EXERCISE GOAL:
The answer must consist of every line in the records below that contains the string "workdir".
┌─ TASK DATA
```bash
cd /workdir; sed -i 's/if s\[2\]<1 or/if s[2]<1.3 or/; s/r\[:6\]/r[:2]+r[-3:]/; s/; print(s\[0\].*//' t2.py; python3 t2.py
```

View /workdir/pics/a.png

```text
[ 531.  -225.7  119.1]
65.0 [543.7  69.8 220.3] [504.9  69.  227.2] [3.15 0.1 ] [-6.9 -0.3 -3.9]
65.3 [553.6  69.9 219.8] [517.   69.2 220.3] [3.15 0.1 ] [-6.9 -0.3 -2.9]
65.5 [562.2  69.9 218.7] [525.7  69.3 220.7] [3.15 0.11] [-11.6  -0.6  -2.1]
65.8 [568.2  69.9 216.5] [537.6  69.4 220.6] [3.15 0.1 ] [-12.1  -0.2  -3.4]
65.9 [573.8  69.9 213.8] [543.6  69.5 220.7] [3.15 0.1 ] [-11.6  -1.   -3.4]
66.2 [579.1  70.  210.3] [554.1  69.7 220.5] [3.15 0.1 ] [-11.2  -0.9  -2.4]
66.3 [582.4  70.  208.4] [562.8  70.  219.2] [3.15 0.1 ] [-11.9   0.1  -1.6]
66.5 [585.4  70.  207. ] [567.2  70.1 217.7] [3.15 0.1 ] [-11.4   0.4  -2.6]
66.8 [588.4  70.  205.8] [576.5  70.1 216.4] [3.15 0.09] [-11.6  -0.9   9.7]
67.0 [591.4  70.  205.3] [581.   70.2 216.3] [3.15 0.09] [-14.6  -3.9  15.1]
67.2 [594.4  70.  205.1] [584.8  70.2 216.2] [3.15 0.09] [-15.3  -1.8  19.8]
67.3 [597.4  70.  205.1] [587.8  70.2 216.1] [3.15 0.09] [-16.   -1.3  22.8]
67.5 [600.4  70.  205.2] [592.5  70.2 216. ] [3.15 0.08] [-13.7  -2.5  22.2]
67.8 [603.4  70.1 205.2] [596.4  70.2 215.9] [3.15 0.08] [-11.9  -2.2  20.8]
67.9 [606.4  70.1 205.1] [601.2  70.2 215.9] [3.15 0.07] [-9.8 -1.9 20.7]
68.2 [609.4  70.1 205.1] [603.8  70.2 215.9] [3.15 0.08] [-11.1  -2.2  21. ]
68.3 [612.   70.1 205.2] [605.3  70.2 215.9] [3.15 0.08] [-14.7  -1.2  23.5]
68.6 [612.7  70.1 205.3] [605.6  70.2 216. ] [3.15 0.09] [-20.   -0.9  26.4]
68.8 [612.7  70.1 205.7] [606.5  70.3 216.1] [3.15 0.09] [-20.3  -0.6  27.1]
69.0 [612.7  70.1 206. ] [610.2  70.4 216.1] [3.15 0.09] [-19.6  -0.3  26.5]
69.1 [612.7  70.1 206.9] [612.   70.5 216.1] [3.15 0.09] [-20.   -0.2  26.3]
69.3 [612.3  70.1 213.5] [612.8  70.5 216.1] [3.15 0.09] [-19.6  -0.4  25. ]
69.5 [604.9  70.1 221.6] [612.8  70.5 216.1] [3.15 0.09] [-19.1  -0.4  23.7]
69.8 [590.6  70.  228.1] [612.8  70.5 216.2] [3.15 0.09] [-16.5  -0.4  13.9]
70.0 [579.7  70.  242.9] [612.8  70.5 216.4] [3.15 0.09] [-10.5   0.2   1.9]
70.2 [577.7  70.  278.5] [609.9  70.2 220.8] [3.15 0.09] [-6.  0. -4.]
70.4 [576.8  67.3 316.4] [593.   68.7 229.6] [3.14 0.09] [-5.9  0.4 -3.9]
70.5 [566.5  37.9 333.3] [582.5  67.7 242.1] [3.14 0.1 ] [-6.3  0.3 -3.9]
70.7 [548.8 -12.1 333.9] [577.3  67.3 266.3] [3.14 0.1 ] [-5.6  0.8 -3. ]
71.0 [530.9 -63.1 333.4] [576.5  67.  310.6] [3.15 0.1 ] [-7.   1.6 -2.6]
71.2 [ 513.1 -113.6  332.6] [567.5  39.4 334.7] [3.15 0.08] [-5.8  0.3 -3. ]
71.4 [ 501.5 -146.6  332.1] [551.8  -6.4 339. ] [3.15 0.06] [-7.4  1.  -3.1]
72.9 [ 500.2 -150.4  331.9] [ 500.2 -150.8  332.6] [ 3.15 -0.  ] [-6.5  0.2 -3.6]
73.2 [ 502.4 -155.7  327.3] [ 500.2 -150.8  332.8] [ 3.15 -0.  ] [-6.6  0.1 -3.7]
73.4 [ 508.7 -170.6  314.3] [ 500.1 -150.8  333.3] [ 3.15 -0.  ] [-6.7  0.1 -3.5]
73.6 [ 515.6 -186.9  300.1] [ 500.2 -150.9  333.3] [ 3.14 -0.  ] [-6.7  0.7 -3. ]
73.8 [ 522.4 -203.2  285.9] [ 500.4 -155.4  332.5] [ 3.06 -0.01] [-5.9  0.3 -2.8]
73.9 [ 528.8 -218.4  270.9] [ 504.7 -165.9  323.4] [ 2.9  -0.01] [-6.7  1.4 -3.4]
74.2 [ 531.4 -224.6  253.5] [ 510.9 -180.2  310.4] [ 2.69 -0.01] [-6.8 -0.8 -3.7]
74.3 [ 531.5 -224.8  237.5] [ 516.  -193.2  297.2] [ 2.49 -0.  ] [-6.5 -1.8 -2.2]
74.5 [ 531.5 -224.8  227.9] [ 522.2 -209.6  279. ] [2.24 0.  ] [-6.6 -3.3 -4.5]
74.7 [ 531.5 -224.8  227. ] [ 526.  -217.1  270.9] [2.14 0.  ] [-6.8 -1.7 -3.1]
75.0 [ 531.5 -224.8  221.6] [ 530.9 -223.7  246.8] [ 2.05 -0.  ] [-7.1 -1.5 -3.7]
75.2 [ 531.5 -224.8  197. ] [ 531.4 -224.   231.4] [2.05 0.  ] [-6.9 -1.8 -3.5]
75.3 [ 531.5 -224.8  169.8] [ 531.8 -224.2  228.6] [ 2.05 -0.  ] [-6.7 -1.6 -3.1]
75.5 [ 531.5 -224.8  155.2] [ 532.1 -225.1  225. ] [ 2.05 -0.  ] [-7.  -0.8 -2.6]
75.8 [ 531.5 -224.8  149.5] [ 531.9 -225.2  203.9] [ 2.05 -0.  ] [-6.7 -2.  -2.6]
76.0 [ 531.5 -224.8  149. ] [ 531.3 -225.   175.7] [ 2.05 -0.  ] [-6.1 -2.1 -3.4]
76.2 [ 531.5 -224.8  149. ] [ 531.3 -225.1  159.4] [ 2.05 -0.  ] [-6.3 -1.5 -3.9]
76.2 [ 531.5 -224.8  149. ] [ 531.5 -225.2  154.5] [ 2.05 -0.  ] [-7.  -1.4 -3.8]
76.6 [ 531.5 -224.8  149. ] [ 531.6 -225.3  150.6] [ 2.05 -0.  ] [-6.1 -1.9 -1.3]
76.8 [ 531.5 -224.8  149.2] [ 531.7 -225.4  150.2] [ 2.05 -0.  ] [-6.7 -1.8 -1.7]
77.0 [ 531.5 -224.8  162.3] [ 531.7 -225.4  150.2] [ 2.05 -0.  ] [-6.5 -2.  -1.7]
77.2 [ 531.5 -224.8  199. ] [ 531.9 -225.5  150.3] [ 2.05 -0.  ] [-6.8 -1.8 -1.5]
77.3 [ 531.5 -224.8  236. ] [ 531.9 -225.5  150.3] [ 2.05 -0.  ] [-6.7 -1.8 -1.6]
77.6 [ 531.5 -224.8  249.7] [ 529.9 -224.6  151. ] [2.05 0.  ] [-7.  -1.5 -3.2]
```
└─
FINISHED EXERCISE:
cd /workdir; sed -i 's/if s\[2\]<1 or/if s[2]<1.3 or/; s/r\[:6\]/r[:2]+r[-3:]/; s/; print(s\[0\].*//' t2.py; python3 t2.py
View /workdir/pics/a.png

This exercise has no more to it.